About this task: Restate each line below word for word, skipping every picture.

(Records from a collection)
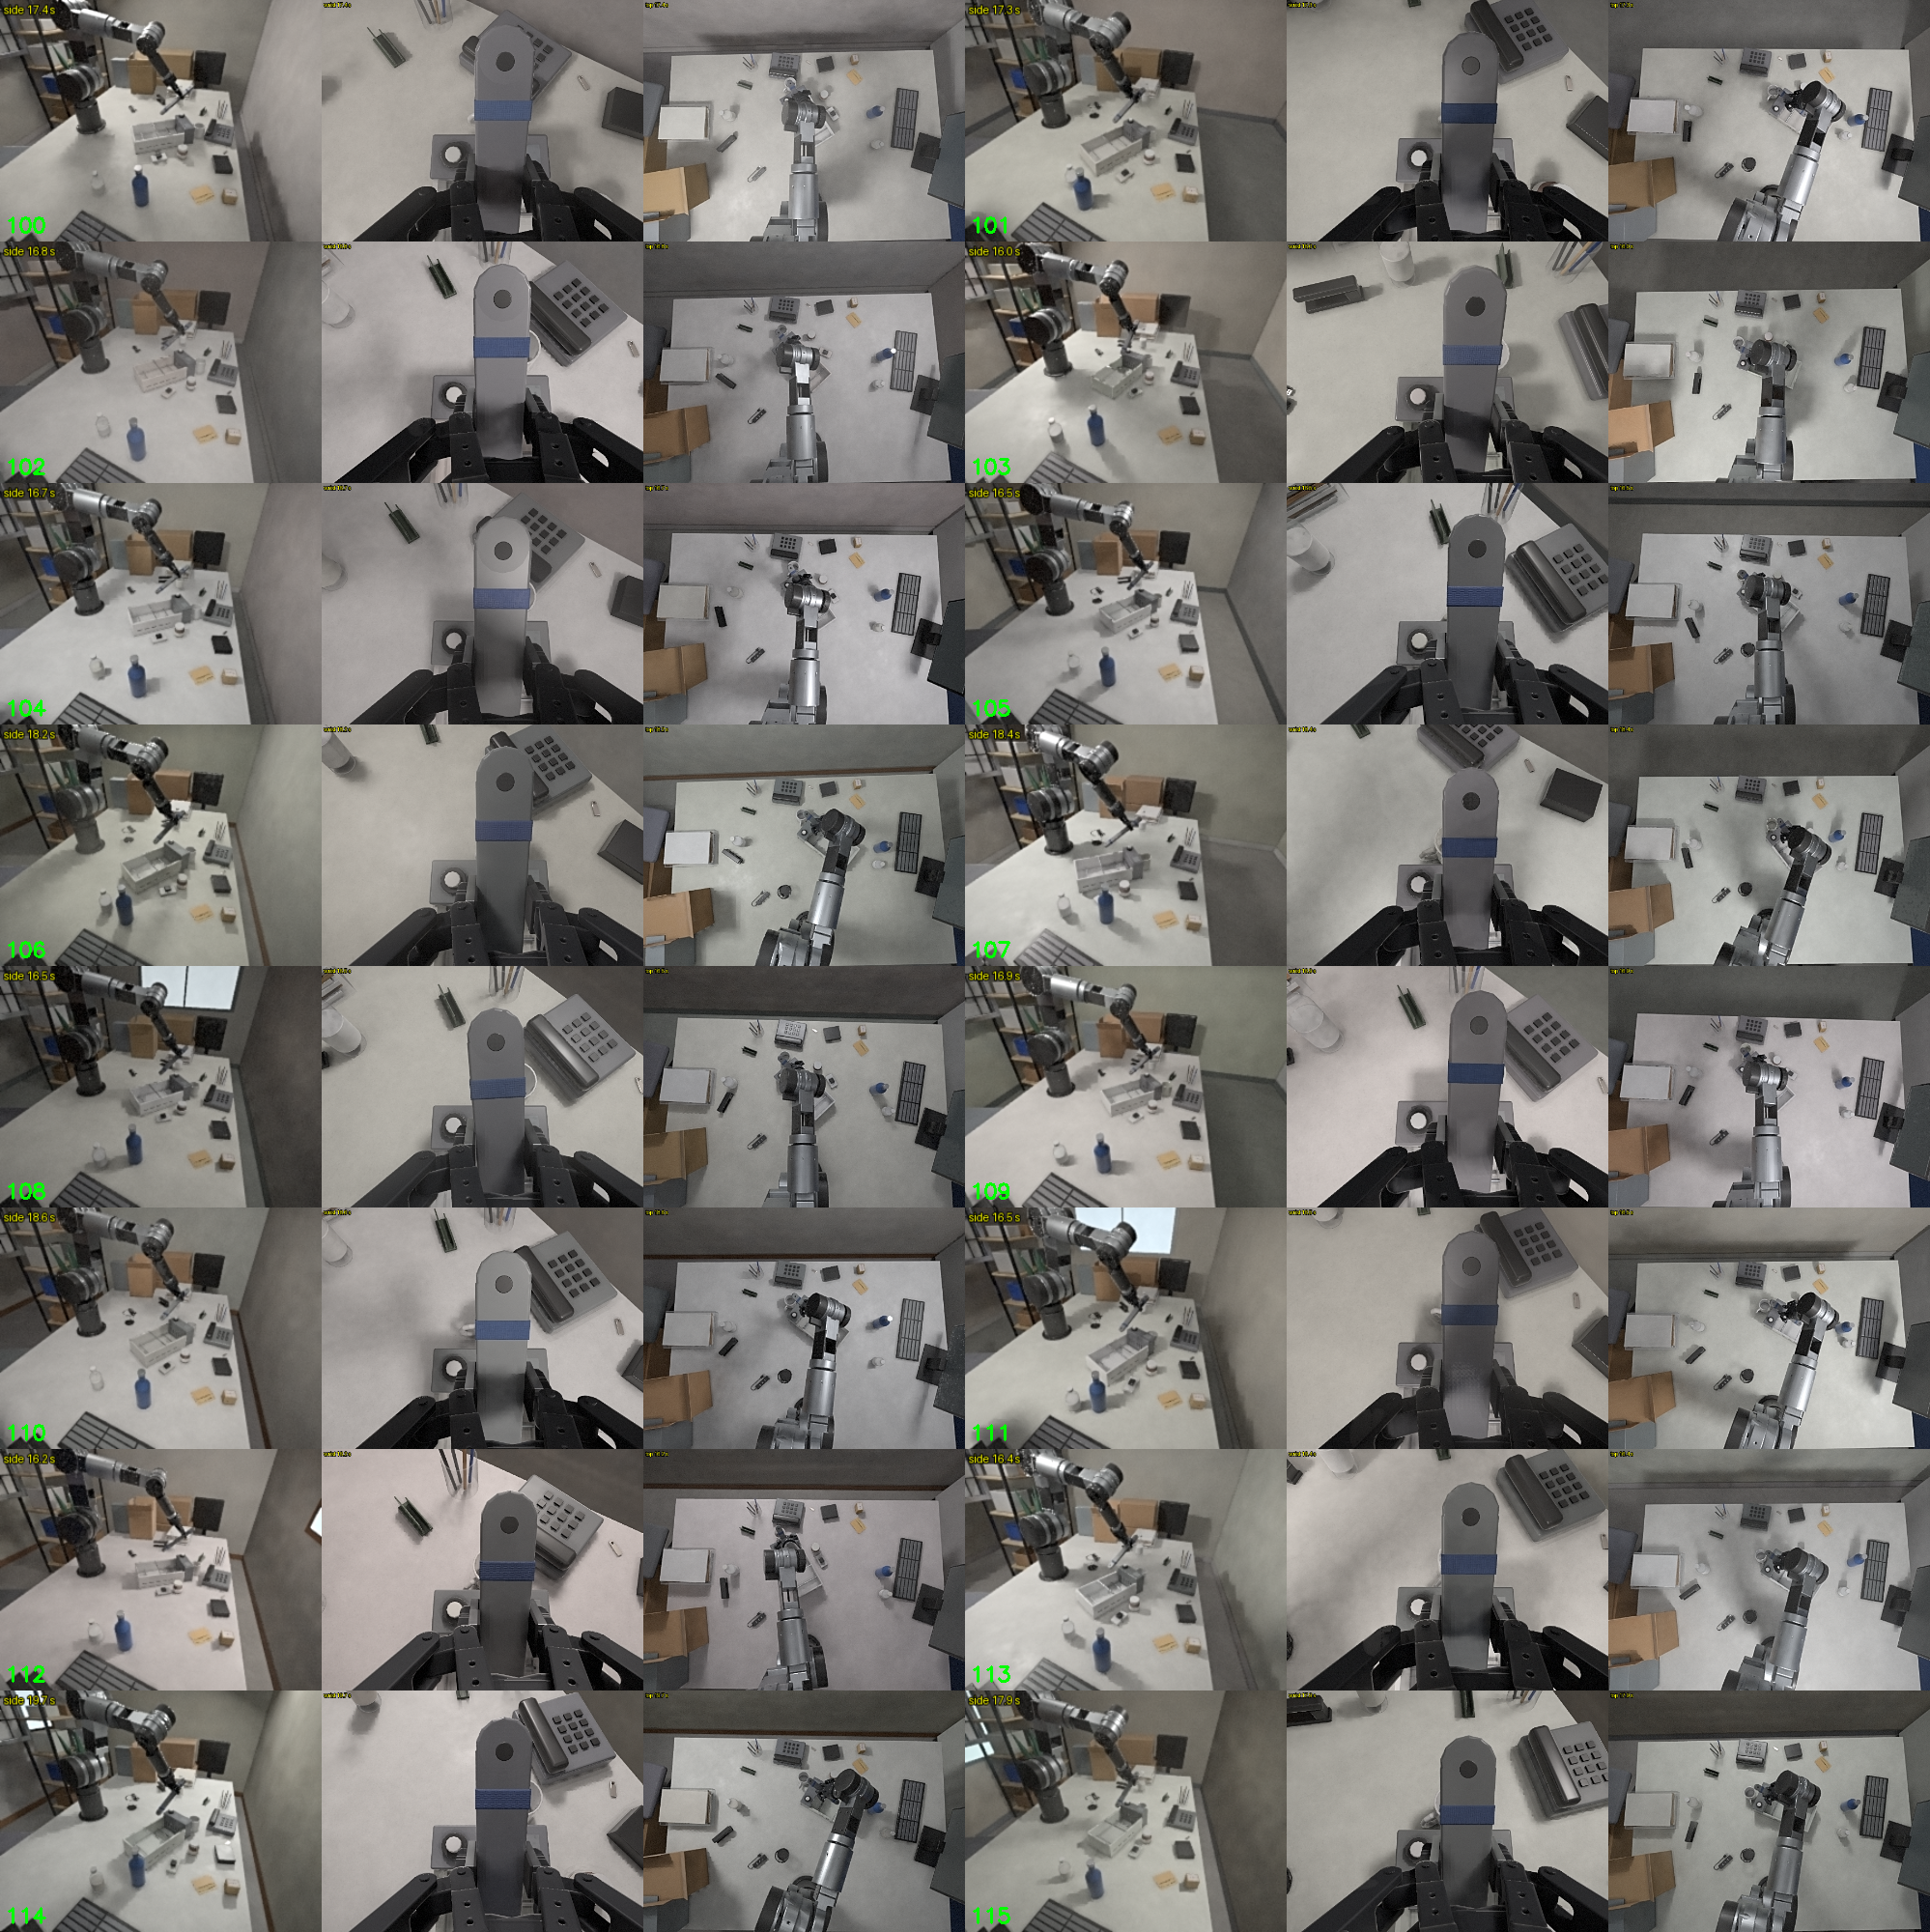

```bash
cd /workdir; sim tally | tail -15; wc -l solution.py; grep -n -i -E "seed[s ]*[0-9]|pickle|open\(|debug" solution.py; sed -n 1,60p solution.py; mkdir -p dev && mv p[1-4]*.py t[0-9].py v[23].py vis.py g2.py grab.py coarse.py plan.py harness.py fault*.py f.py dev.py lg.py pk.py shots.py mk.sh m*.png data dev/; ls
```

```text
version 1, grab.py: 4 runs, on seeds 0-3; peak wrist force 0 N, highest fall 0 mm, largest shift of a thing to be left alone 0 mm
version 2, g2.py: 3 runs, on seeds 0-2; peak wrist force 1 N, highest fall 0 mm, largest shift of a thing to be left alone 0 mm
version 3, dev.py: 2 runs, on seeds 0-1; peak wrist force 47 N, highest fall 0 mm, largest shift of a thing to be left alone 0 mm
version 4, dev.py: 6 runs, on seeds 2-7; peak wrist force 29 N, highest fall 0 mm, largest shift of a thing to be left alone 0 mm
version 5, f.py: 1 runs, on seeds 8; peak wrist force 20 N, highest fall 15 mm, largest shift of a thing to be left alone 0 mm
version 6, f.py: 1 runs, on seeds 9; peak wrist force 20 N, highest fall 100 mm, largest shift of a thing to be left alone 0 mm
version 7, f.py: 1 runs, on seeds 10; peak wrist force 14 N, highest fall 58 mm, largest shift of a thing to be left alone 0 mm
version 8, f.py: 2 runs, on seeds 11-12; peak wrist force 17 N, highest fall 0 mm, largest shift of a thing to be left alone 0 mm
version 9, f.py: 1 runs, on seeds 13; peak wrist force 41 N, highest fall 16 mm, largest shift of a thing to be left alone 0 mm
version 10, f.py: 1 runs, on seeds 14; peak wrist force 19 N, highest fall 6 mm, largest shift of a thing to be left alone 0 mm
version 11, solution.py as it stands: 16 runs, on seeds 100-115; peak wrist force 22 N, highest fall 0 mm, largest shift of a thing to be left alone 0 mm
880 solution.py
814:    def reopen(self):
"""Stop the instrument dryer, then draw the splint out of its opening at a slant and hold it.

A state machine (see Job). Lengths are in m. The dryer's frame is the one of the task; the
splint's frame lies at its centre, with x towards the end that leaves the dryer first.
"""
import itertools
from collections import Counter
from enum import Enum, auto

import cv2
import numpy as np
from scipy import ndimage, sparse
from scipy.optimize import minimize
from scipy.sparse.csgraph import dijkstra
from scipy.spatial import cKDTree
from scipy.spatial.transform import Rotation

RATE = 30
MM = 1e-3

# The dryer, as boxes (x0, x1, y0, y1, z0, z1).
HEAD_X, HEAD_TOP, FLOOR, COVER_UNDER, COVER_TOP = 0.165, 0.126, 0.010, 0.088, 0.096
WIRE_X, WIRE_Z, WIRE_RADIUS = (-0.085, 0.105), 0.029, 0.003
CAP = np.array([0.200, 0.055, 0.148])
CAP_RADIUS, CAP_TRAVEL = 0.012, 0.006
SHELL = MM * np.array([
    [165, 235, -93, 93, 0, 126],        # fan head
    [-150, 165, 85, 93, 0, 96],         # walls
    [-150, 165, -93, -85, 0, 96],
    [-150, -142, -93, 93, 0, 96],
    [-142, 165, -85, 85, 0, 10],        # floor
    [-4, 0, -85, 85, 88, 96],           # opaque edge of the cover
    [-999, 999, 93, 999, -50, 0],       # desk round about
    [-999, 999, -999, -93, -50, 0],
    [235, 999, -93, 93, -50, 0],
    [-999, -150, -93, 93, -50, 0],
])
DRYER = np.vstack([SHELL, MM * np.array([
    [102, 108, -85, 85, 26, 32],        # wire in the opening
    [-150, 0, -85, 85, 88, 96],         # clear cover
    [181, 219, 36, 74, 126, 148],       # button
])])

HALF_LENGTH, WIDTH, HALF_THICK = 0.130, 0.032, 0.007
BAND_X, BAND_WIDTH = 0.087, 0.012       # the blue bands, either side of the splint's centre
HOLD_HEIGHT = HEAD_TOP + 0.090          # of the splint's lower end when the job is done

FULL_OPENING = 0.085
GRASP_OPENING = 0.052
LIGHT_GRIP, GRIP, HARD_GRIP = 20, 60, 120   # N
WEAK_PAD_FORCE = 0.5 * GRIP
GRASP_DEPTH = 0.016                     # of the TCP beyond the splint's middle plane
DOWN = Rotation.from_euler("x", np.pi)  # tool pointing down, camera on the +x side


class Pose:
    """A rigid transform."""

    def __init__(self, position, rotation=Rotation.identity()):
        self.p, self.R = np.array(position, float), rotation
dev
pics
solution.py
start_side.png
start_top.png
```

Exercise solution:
```bash
cd /workdir; sim tally | tail -15; wc -l solution.py; grep -n -i -E "seed[s ]*[0-9]|pickle|open\(|debug" solution.py; sed -n 1,60p solution.py; mkdir -p dev && mv p[1-4]*.py t[0-9].py v[23].py vis.py g2.py grab.py coarse.py plan.py harness.py fault*.py f.py dev.py lg.py pk.py shots.py mk.sh m*.png data dev/; ls
```

```text
version 1, grab.py: 4 runs, on seeds 0-3; peak wrist force 0 N, highest fall 0 mm, largest shift of a thing to be left alone 0 mm
version 2, g2.py: 3 runs, on seeds 0-2; peak wrist force 1 N, highest fall 0 mm, largest shift of a thing to be left alone 0 mm
version 3, dev.py: 2 runs, on seeds 0-1; peak wrist force 47 N, highest fall 0 mm, largest shift of a thing to be left alone 0 mm
version 4, dev.py: 6 runs, on seeds 2-7; peak wrist force 29 N, highest fall 0 mm, largest shift of a thing to be left alone 0 mm
version 5, f.py: 1 runs, on seeds 8; peak wrist force 20 N, highest fall 15 mm, largest shift of a thing to be left alone 0 mm
version 6, f.py: 1 runs, on seeds 9; peak wrist force 20 N, highest fall 100 mm, largest shift of a thing to be left alone 0 mm
version 7, f.py: 1 runs, on seeds 10; peak wrist force 14 N, highest fall 58 mm, largest shift of a thing to be left alone 0 mm
version 8, f.py: 2 runs, on seeds 11-12; peak wrist force 17 N, highest fall 0 mm, largest shift of a thing to be left alone 0 mm
version 9, f.py: 1 runs, on seeds 13; peak wrist force 41 N, highest fall 16 mm, largest shift of a thing to be left alone 0 mm
version 10, f.py: 1 runs, on seeds 14; peak wrist force 19 N, highest fall 6 mm, largest shift of a thing to be left alone 0 mm
version 11, solution.py as it stands: 16 runs, on seeds 100-115; peak wrist force 22 N, highest fall 0 mm, largest shift of a thing to be left alone 0 mm
880 solution.py
814:    def reopen(self):
"""Stop the instrument dryer, then draw the splint out of its opening at a slant and hold it.

A state machine (see Job). Lengths are in m. The dryer's frame is the one of the task; the
splint's frame lies at its centre, with x towards the end that leaves the dryer first.
"""
import itertools
from collections import Counter
from enum import Enum, auto

import cv2
import numpy as np
from scipy import ndimage, sparse
from scipy.optimize import minimize
from scipy.sparse.csgraph import dijkstra
from scipy.spatial import cKDTree
from scipy.spatial.transform import Rotation

RATE = 30
MM = 1e-3

# The dryer, as boxes (x0, x1, y0, y1, z0, z1).
HEAD_X, HEAD_TOP, FLOOR, COVER_UNDER, COVER_TOP = 0.165, 0.126, 0.010, 0.088, 0.096
WIRE_X, WIRE_Z, WIRE_RADIUS = (-0.085, 0.105), 0.029, 0.003
CAP = np.array([0.200, 0.055, 0.148])
CAP_RADIUS, CAP_TRAVEL = 0.012, 0.006
SHELL = MM * np.array([
    [165, 235, -93, 93, 0, 126],        # fan head
    [-150, 165, 85, 93, 0, 96],         # walls
    [-150, 165, -93, -85, 0, 96],
    [-150, -142, -93, 93, 0, 96],
    [-142, 165, -85, 85, 0, 10],        # floor
    [-4, 0, -85, 85, 88, 96],           # opaque edge of the cover
    [-999, 999, 93, 999, -50, 0],       # desk round about
    [-999, 999, -999, -93, -50, 0],
    [235, 999, -93, 93, -50, 0],
    [-999, -150, -93, 93, -50, 0],
])
DRYER = np.vstack([SHELL, MM * np.array([
    [102, 108, -85, 85, 26, 32],        # wire in the opening
    [-150, 0, -85, 85, 88, 96],         # clear cover
    [181, 219, 36, 74, 126, 148],       # button
])])

HALF_LENGTH, WIDTH, HALF_THICK = 0.130, 0.032, 0.007
BAND_X, BAND_WIDTH = 0.087, 0.012       # the blue bands, either side of the splint's centre
HOLD_HEIGHT = HEAD_TOP + 0.090          # of the splint's lower end when the job is done

FULL_OPENING = 0.085
GRASP_OPENING = 0.052
LIGHT_GRIP, GRIP, HARD_GRIP = 20, 60, 120   # N
WEAK_PAD_FORCE = 0.5 * GRIP
GRASP_DEPTH = 0.016                     # of the TCP beyond the splint's middle plane
DOWN = Rotation.from_euler("x", np.pi)  # tool pointing down, camera on the +x side


class Pose:
    """A rigid transform."""

    def __init__(self, position, rotation=Rotation.identity()):
        self.p, self.R = np.array(position, float), rotation
dev
pics
solution.py
start_side.png
start_top.png
```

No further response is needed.